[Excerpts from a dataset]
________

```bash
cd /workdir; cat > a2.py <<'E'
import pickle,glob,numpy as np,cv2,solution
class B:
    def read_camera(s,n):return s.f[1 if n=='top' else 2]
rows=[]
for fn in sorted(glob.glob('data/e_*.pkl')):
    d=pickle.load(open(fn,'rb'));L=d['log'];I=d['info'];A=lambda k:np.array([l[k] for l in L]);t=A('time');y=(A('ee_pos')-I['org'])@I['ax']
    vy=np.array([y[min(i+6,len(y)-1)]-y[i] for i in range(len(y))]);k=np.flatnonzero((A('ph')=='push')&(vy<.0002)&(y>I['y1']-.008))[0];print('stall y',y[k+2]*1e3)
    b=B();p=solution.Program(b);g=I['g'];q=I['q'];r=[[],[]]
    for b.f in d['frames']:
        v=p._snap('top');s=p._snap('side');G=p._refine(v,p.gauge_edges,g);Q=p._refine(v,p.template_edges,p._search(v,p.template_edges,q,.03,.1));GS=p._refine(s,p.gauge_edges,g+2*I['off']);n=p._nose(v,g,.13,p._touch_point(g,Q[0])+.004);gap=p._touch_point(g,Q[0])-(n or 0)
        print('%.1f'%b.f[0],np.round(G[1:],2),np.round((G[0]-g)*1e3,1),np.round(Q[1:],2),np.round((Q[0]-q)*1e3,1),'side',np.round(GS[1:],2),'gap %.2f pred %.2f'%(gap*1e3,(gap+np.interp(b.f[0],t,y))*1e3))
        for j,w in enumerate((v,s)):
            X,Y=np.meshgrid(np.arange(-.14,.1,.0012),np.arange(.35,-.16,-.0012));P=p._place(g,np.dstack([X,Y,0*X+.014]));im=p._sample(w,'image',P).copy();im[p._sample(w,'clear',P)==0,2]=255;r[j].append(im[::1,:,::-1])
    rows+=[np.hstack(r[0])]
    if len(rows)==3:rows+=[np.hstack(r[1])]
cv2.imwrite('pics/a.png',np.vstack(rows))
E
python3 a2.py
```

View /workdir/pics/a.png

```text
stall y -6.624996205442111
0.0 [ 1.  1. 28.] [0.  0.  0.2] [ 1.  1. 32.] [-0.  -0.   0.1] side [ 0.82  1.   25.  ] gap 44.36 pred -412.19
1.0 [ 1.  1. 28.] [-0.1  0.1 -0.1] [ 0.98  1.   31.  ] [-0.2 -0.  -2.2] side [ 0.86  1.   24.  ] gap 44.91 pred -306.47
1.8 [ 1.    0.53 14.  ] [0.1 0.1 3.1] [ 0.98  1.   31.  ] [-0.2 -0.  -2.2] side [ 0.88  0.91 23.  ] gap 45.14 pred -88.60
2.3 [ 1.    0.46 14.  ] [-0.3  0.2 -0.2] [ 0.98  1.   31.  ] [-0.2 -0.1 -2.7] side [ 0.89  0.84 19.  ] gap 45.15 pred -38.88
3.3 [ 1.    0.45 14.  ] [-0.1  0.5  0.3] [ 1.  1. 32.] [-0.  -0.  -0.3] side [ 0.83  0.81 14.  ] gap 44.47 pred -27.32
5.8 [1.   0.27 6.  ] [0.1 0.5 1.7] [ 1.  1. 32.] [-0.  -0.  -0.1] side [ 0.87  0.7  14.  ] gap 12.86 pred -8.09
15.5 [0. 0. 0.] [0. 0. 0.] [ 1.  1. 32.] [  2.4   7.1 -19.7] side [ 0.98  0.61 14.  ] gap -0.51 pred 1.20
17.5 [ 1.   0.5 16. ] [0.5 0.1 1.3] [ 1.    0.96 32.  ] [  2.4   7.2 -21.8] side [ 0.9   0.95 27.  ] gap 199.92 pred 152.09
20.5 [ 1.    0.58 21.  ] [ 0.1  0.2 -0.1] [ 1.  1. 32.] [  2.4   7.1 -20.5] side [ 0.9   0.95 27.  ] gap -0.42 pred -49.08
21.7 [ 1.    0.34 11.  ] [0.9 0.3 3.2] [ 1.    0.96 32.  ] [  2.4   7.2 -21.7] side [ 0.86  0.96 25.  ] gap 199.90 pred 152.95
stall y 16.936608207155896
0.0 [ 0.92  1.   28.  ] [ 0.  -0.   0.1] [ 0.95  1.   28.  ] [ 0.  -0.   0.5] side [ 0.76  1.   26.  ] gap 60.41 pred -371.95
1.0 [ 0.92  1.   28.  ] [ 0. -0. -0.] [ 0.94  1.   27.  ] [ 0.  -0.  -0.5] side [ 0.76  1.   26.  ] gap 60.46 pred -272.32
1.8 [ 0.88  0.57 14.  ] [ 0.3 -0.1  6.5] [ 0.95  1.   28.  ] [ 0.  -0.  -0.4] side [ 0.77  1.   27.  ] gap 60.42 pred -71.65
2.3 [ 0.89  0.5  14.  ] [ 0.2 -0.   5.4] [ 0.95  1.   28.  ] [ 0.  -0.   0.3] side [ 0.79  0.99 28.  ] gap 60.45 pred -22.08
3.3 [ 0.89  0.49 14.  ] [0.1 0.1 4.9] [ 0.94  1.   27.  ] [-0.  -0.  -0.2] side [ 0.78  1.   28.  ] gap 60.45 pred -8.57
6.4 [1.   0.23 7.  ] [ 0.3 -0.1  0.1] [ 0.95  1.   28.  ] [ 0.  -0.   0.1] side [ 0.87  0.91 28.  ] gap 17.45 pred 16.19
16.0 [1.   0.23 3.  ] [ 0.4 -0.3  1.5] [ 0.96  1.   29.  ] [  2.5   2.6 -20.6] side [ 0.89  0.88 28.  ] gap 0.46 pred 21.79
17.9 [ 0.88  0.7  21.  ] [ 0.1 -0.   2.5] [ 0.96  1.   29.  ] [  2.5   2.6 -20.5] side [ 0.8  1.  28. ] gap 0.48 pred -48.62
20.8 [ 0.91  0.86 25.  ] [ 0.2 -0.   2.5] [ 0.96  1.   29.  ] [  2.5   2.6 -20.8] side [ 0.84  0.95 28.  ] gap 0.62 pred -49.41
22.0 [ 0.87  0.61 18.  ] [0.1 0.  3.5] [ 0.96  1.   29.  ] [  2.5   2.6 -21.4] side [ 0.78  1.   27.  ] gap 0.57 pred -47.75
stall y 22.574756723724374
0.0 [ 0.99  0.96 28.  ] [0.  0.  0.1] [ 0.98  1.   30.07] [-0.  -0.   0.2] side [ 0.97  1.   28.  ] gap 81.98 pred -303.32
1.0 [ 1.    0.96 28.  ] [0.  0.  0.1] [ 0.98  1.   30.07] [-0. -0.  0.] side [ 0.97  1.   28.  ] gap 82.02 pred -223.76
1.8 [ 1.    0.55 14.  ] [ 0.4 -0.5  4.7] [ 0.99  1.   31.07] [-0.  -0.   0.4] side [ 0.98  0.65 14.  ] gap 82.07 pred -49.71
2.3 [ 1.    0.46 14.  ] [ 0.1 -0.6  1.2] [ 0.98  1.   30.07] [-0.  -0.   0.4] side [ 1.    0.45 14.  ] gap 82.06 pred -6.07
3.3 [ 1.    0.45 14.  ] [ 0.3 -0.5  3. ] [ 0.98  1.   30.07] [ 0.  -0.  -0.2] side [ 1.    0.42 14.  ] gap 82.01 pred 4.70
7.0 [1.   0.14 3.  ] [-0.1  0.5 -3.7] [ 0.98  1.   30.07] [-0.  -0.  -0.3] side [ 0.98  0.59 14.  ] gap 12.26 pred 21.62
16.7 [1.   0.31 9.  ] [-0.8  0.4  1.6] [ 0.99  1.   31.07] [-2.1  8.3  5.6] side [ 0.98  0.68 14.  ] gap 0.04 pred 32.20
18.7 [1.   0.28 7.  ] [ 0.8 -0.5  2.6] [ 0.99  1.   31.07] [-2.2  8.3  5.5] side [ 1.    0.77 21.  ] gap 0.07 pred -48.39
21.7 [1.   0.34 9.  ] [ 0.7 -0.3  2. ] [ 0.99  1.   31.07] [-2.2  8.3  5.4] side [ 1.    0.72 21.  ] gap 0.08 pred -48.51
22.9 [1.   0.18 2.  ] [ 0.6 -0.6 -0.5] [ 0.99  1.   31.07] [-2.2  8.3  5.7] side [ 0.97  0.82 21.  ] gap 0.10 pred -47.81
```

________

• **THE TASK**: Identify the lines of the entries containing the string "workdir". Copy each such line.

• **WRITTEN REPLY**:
cd /workdir; cat > a2.py <<'E'
View /workdir/pics/a.png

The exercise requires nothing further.